どんな音でも聞こえない人には聞こえないが、この装置なら感度や警告の強さを使用者に応じて調節できる。 また、自分が車や電車で移動しているときは、装置をオフにすることで警告に悩まされることもない。

2.HV以外の車にも適用できる

車の接近を伝えるシステムなので、HV以外の車輌にも適用できる。 車だけでなく、街の各所に埋め込んでおけば、歩行者のガイドシステムとして活用できる。障害者の移動だけでなく、見知らぬ土地を旅するときも便利だろう。

3.インフラに利用できる

車が近づくと自動で切り替わる信号や、交通量に応じた誘導が可能になる。 さらに車ごとに固有のIDを割り振れば、Nシステム(自動車ナンバー自動読取装置)以上に正確な位置把握ができる。プライバシーの問題はあるが、車を盗んだり、車で逃走できなくなるため、犯罪抑止効果はきわめて大きい。

4.車に警告できる

装置から電波を発することで、運転者にも警告できる。
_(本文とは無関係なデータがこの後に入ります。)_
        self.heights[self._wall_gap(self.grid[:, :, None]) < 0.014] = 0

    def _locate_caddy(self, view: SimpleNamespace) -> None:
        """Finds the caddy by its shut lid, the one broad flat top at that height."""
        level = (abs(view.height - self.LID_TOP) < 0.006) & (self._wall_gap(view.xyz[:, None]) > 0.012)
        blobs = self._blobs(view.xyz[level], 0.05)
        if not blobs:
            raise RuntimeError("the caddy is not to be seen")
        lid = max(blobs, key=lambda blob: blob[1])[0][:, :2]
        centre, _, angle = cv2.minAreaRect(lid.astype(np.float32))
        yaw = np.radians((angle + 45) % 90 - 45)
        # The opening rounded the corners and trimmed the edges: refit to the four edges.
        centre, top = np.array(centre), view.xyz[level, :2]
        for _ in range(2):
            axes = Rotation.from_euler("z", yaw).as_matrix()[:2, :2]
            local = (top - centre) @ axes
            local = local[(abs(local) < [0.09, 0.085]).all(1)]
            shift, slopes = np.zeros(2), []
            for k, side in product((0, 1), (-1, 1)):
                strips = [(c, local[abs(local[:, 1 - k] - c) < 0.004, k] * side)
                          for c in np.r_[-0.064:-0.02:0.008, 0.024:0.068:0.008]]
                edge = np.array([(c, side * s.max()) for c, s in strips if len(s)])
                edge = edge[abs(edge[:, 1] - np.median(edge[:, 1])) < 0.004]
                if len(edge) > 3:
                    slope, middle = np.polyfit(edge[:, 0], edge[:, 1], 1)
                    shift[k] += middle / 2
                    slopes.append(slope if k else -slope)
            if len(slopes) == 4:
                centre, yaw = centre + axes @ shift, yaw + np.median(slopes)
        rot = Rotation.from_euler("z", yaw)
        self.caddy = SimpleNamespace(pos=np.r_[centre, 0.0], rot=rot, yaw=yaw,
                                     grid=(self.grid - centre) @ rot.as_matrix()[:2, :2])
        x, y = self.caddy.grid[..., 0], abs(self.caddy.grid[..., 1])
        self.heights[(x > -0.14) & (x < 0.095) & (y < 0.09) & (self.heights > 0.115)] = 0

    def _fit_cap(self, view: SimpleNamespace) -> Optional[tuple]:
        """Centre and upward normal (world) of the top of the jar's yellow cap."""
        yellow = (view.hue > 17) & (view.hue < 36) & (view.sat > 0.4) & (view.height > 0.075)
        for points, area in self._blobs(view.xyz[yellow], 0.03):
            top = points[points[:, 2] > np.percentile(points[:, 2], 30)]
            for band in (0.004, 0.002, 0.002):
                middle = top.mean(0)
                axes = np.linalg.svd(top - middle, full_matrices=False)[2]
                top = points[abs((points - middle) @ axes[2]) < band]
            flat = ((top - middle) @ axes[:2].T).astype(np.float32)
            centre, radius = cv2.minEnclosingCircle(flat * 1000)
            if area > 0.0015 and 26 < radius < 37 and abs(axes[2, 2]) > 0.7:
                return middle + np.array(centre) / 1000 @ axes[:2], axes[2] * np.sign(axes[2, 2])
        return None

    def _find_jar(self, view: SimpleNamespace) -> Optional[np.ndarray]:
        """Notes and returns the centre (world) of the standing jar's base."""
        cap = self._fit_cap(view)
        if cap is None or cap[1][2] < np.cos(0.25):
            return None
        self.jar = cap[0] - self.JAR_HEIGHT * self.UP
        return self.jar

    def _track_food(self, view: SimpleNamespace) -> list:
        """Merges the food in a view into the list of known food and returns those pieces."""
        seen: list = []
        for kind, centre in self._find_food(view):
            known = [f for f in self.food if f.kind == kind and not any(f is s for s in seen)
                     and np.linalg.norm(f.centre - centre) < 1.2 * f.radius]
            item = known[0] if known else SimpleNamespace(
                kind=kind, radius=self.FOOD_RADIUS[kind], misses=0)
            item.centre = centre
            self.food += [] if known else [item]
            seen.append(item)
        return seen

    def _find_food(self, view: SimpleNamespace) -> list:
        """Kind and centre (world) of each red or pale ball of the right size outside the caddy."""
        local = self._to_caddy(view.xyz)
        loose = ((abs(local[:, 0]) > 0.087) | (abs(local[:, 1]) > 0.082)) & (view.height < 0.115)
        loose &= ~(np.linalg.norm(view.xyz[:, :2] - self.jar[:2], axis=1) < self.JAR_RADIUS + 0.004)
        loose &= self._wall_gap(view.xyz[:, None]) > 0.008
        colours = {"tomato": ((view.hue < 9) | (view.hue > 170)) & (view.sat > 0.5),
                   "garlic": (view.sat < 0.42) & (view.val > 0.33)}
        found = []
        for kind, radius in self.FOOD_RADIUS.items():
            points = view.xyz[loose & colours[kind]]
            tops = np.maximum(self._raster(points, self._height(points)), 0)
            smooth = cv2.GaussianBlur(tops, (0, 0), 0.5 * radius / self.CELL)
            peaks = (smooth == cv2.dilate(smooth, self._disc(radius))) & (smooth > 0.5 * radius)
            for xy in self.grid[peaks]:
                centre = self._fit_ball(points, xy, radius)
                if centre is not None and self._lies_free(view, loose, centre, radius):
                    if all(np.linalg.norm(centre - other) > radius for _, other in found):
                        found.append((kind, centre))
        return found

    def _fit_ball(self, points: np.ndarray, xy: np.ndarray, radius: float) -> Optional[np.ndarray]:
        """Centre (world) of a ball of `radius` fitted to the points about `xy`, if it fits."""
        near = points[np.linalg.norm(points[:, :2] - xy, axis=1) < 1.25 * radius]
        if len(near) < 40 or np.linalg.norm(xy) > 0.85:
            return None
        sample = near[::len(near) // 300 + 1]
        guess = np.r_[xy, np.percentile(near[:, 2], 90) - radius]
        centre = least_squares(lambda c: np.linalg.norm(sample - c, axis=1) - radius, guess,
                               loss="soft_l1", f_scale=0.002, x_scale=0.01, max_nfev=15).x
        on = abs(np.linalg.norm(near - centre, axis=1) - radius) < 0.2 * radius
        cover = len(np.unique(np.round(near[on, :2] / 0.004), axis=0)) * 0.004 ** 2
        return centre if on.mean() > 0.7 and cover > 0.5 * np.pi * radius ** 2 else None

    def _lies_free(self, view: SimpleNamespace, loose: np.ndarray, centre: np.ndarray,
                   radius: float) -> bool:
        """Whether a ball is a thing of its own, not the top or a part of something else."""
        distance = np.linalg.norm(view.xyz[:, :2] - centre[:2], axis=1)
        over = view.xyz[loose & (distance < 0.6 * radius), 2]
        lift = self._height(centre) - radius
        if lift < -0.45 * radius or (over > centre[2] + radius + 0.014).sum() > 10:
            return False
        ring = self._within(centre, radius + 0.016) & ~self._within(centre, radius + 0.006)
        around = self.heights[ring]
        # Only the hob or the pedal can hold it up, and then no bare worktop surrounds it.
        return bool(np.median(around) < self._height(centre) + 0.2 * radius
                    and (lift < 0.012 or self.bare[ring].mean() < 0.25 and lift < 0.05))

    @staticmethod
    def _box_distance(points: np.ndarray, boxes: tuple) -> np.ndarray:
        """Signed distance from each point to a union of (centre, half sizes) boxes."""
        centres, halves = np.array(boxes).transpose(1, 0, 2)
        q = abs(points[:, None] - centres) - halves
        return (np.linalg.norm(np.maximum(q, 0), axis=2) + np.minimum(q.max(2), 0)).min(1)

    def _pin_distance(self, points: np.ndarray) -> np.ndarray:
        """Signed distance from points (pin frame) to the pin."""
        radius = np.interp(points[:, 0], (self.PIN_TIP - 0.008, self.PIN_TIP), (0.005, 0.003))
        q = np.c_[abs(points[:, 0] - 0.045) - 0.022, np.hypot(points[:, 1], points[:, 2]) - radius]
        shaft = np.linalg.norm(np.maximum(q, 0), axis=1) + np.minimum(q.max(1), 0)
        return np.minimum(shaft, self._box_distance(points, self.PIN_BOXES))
『車が通過します』ではなく、『障害者が歩行しています』とアナウンスするわけだ。 たとえば健常者でも、路上で倒れたときに警告を発すれば、車にひかれる危険を減らすことができる。

実現可能なアイデアなので、すでにどこかで開発中かもしれない。携帯電話と組み合わせれば、より多くの問題を解決できるだろう。
すべてのHVに鈴をつけるなんて愚策はやめてほしい。